La commission spéciale avait donné un avis défavorable à cet amendement, et je tiens à expliquer cette position en raison de sa contradiction apparente avec l’avis donné sur l’amendement n° 158 rectifié que nous examinerons un peu plus tard.
En commission spéciale, j’avais indiqué que le présent amendement, qui concerne le déploiement du dossier pharmaceutique, me semblait poser une difficulté juridique majeure de conformité avec le RGPD. En effet, l’article 9 de ce règlement, dont l’application est directe dans l’ordre juridique interne, prévoit que tout traitement de données personnelles de santé doit, pour exister, recueillir le consentement explicite du patient. Or le principe de l’ouverture automatique du dossier pharmaceutique substitue au consentement explicite un principe de consentement tacite du patient, ce qui paraît en contradiction manifeste avec le RGPD.

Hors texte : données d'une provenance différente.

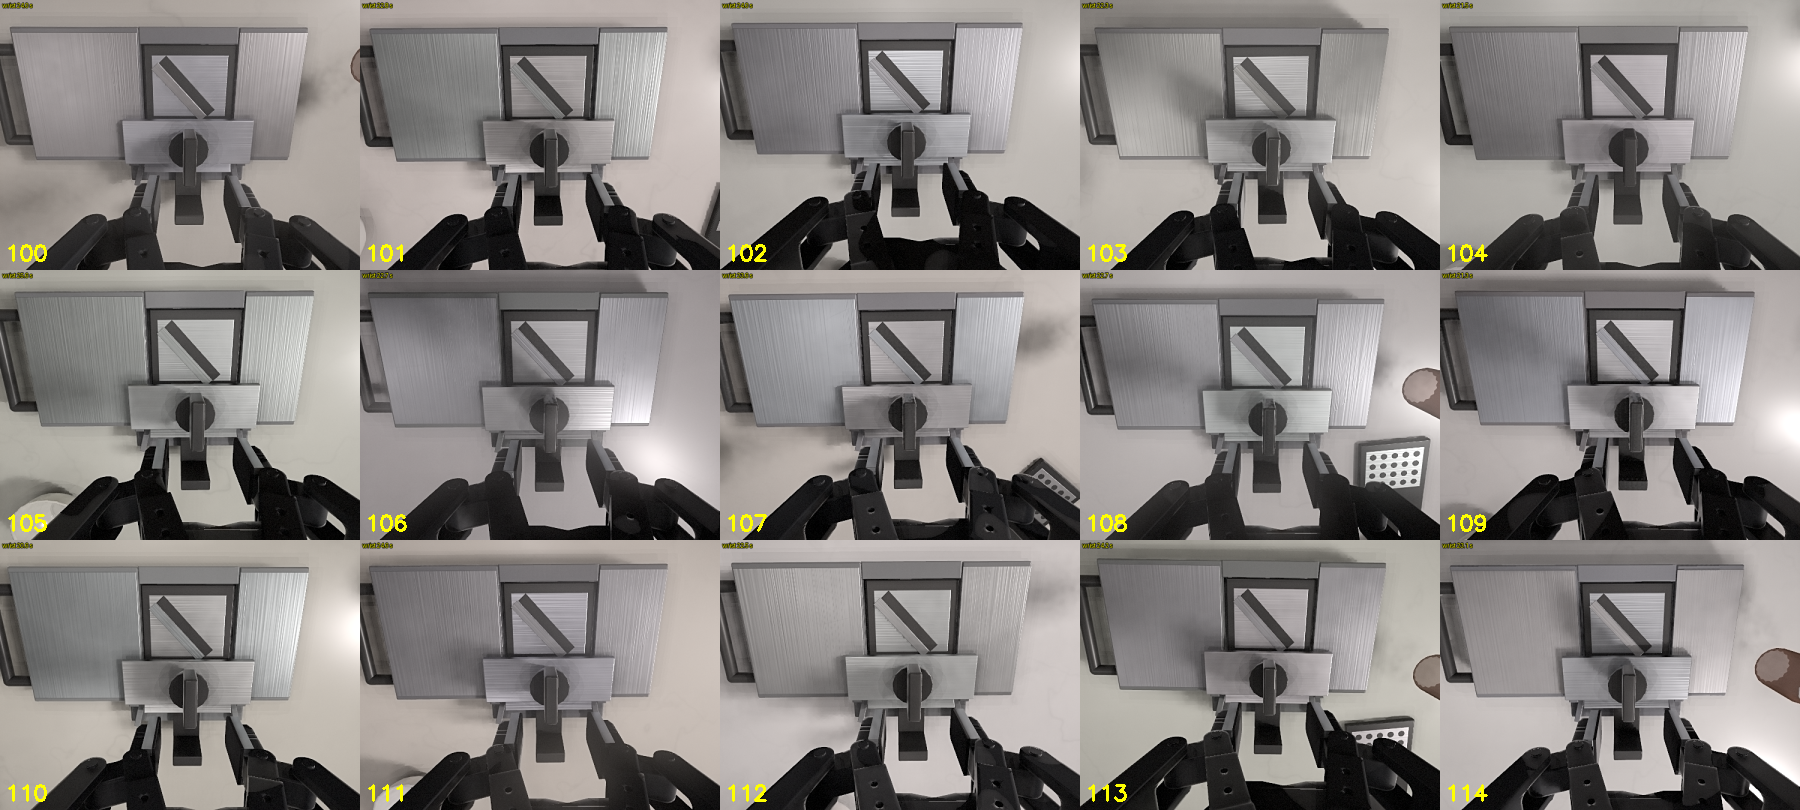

Pour autant, la loi Santé a bien introduit cette substitution pour le cas du dossier médical partagé. Cependant, dans ce cas, la contradiction avec le RGPD n’est qu’apparente, puisque le consentement explicite du patient est préservé, le patient devant être mis en position d’exprimer au préalable son opposition à l’ouverture du dossier. Le DMP, lorsqu’il n’est pas ouvert par le patient lui-même, l’est la plupart du temps par son médecin traitant à un moment où l’opposition du patient peut sans problème être recueillie.
L’amendement de notre collègue Martine Berthet prévoit les mêmes précautions et assortit également le principe d’une ouverture automatique du dossier pharmaceutique de l’obligation de mettre le patient en situation d’exprimer son opposition préalablement à l’ouverture du dossier. Toutefois, il existe à mon sens une différence fondamentale avec le DMP : contrairement au médecin, le pharmacien ne sera pas à tout moment en mesure de recueillir cette opposition préalable, notamment lorsque le dossier pharmaceutique est créé par le pharmacien d’un établissement de santé ou lorsque la récupération de médicaments en officine se fait par une autre personne que le patient. La Cour des comptes a d’ailleurs soulevé ce problème dans son avis récent : « Il y a un déficit d’information des patients, qui ignorent souvent s’ils disposent ou non d’un dossier pharmaceutique. »
À mon sens, il existe donc un risque juridique important, auquel serait certainement exposé le pharmacien incité par la loi à créer automatiquement un dossier pharmaceutique, tout en n’ayant pas pu mettre le patient en situation d’exprimer son opposition préalable. C’est de cette inquiétude que la commission spéciale s’est fait l’écho, et non d’une réticence de principe au déploiement du dossier pharmaceutique, dont je saisis parfaitement les intérêts en termes de santé publique.
Aussi, consciente des attentes de mes collègues en la matière, je sollicite, à titre personnel, l’avis du Gouvernement.